Finding common ground between livestock farmers and environmentalists regarding the climate emergency and biodiversity crisis
Alerted more by instinct than sound, I peered through a hedge and deciphered a farmer’s whispered commands to dogs whirling sheep into a pen. It was 2012 and I was just embarking on my walk around the edge of Cymru. Moments like this excited me. I knew a few farmers but didn’t know their magic.
Farmers seemed elusive, poetic perhaps, embedded in the Welsh-language culture I admired. I respected their hard graft, sheer grit, and care for tradition, family and community. Meanwhile I had quit my teaching job at the Centre for Alternative Technology (CAT) in Machynlleth, to become a writer. My ex-colleagues, many of them incomers like myself, also worked passionately – attempting to reverse biodiversity loss and avoid extremely dangerous climate breakdown.

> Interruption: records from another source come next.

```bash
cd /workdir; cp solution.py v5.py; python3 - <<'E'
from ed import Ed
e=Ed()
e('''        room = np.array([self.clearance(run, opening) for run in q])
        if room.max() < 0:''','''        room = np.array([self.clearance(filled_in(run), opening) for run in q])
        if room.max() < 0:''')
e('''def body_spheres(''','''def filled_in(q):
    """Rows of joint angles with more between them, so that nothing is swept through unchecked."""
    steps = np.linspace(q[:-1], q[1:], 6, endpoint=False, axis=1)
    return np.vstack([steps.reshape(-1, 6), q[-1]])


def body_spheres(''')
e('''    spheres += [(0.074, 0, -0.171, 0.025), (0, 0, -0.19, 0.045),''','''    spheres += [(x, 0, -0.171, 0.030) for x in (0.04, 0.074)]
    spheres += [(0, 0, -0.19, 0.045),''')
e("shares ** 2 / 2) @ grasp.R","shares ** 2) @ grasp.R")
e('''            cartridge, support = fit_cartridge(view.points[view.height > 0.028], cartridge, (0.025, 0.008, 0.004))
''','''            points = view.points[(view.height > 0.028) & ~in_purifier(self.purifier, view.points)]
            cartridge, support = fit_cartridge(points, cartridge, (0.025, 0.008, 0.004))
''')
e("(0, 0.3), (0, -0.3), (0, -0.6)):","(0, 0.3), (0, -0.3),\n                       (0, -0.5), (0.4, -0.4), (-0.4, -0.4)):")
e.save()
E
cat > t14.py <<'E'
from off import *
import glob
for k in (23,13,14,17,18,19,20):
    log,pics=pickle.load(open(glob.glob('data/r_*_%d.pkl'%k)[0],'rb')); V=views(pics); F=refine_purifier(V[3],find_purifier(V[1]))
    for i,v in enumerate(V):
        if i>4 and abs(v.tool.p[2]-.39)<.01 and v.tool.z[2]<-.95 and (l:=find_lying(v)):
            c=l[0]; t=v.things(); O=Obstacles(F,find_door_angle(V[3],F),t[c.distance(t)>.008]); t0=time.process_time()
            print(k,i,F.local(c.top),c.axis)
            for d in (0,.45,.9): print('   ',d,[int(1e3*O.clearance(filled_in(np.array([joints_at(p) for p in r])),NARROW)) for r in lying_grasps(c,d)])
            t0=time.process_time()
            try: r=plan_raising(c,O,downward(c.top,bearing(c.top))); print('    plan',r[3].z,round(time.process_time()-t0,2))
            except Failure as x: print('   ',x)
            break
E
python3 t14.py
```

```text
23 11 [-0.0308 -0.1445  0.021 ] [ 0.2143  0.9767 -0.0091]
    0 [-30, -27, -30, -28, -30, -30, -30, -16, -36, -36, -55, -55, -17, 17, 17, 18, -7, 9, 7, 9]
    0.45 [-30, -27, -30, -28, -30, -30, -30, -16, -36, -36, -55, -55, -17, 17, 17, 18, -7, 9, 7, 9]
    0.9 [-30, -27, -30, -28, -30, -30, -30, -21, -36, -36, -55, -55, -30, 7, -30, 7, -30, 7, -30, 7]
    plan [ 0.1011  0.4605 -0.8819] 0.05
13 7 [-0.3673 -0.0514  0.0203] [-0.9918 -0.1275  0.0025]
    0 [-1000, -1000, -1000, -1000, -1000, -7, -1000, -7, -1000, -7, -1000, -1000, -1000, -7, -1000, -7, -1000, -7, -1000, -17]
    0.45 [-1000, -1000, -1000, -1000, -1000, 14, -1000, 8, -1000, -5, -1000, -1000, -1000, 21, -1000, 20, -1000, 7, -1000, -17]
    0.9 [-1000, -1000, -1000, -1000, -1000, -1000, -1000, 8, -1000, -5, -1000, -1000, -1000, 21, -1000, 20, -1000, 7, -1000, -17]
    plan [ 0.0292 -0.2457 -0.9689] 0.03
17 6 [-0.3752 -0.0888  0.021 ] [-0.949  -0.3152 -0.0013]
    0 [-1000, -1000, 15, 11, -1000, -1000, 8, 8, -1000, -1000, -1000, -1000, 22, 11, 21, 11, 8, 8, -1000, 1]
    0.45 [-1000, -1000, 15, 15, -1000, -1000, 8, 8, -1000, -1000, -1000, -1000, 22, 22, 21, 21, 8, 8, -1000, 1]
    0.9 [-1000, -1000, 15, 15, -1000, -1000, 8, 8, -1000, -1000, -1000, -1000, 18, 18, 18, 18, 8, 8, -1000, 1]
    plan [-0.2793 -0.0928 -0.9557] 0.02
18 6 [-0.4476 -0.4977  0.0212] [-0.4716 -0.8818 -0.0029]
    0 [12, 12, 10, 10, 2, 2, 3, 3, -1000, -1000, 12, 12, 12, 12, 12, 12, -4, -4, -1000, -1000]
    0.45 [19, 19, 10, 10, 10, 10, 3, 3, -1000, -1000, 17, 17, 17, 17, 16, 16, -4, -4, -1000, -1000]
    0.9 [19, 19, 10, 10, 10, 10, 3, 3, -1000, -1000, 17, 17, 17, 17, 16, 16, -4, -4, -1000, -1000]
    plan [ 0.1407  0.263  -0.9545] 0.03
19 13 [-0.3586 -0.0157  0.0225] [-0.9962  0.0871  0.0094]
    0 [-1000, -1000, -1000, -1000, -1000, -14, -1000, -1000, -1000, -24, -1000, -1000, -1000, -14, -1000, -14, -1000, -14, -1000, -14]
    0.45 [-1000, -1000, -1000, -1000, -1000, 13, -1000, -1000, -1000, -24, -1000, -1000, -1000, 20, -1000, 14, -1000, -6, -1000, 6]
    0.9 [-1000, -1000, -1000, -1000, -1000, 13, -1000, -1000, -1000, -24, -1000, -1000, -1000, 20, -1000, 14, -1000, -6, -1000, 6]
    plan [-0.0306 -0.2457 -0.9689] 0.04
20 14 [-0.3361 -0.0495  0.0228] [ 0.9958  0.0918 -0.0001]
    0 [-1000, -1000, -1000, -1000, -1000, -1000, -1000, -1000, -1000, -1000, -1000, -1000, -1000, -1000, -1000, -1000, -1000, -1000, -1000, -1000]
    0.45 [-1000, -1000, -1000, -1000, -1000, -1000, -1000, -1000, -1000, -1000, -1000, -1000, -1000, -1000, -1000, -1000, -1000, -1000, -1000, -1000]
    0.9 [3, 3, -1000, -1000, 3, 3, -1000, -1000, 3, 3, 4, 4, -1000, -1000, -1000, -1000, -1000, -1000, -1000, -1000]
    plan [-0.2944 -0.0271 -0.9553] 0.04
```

My walk led me to consider these two communities and the common ground between them. But I set off with angst. Firstly, I wasn’t sure how us eco-immigrants were perceived. Too busy at first, I’d not spent much time learning Cymraeg or about Cymru’s history (something I’ve since rectified). Secondly, escaping environmental concerns wasn’t easy. Teaching people who were seeking solutions had shielded me from the ‘real world’ where most people seemed unwilling to even acknowledge the crisis.